Closed
Description
When multiple requests use the same connection pool (same handler + same destination), they will hit a bunch of contention when acquiring and releasing the connection from the pool.
A quick example comparing the HttpClient benchmark using 1 vs 8 handlers, both with 256 worker tasks, shows a ~13% difference.

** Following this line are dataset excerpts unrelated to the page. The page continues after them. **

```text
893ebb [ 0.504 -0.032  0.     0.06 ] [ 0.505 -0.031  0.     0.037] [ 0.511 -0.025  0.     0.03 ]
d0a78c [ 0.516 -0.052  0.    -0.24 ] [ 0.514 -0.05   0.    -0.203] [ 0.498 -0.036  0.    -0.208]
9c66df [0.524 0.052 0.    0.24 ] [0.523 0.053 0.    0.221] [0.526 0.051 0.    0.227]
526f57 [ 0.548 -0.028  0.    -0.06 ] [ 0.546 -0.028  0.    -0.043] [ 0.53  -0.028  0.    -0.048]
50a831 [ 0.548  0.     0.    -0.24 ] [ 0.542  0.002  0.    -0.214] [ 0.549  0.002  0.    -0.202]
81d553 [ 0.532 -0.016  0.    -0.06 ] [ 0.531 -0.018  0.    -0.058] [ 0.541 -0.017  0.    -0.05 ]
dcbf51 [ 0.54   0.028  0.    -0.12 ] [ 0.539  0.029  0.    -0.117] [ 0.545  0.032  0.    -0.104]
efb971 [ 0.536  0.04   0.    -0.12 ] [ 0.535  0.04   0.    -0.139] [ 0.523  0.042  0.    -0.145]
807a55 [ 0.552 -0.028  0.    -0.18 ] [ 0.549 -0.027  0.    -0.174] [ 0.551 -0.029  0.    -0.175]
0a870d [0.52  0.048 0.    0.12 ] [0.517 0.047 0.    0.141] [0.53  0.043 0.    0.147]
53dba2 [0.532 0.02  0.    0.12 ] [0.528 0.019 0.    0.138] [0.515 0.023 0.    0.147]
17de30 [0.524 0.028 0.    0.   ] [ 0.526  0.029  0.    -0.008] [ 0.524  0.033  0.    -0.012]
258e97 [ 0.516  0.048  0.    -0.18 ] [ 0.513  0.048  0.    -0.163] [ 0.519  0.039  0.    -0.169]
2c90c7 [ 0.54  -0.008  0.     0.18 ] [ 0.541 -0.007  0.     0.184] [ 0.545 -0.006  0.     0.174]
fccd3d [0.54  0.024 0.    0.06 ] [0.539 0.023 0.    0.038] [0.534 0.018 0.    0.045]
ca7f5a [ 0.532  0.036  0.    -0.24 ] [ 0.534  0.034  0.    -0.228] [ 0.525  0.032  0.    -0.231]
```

crank --config https://raw.githubusercontent.com/aspnet/Benchmarks/main/scenarios/httpclient.benchmarks.yml --scenario httpclient-kestrel-get --profile aspnet-citrine-lin --variable useHttpMessageInvoker=true --variable concurrencyPerHttpClient=256 --variable numberOfHttpClients=1 --json 1x256.json
crank --config https://raw.githubusercontent.com/aspnet/Benchmarks/main/scenarios/httpclient.benchmarks.yml --scenario httpclient-kestrel-get --profile aspnet-citrine-lin --variable useHttpMessageInvoker=true --variable concurrencyPerHttpClient=32 --variable numberOfHttpClients=8 --json 8x32.json
crank compare .\1x256.json .\8x32.json
client | 1x256 | 8x32 | |
---|---|---|---|
CPU Usage (%) | 75 | 95 | +26,67% |
Requests | 8.653.509 | 9.814.549 | +13,42% |
Mean RPS | 576.751 | 654.417 | +13,47% |
I saw similar numbers (a ~15% E2E difference) in my LLRP experiment when switching to using multiple handlers.
Approximate numbers from a benchmark doing minimal work outside of spamming the connection pool:
Threads | RPS | RPS/thread |
---|---|---|
1 | 620k | 620k |
2 | 1120k | 560k |
3 | 1500k | 500k |
4 | 1720k | 430k |
5 | 1370k | 274k |
6 | 1170k | 195k |
7 | 1080k | 154k |
On my machine (8 core CPU) the Threads=6 scenario is spending 57 % of CPU on getting the lock in GetHttp11ConnectionAsync
and ReturnHttp11Connection
.
We should look into reducing the contention here if possible.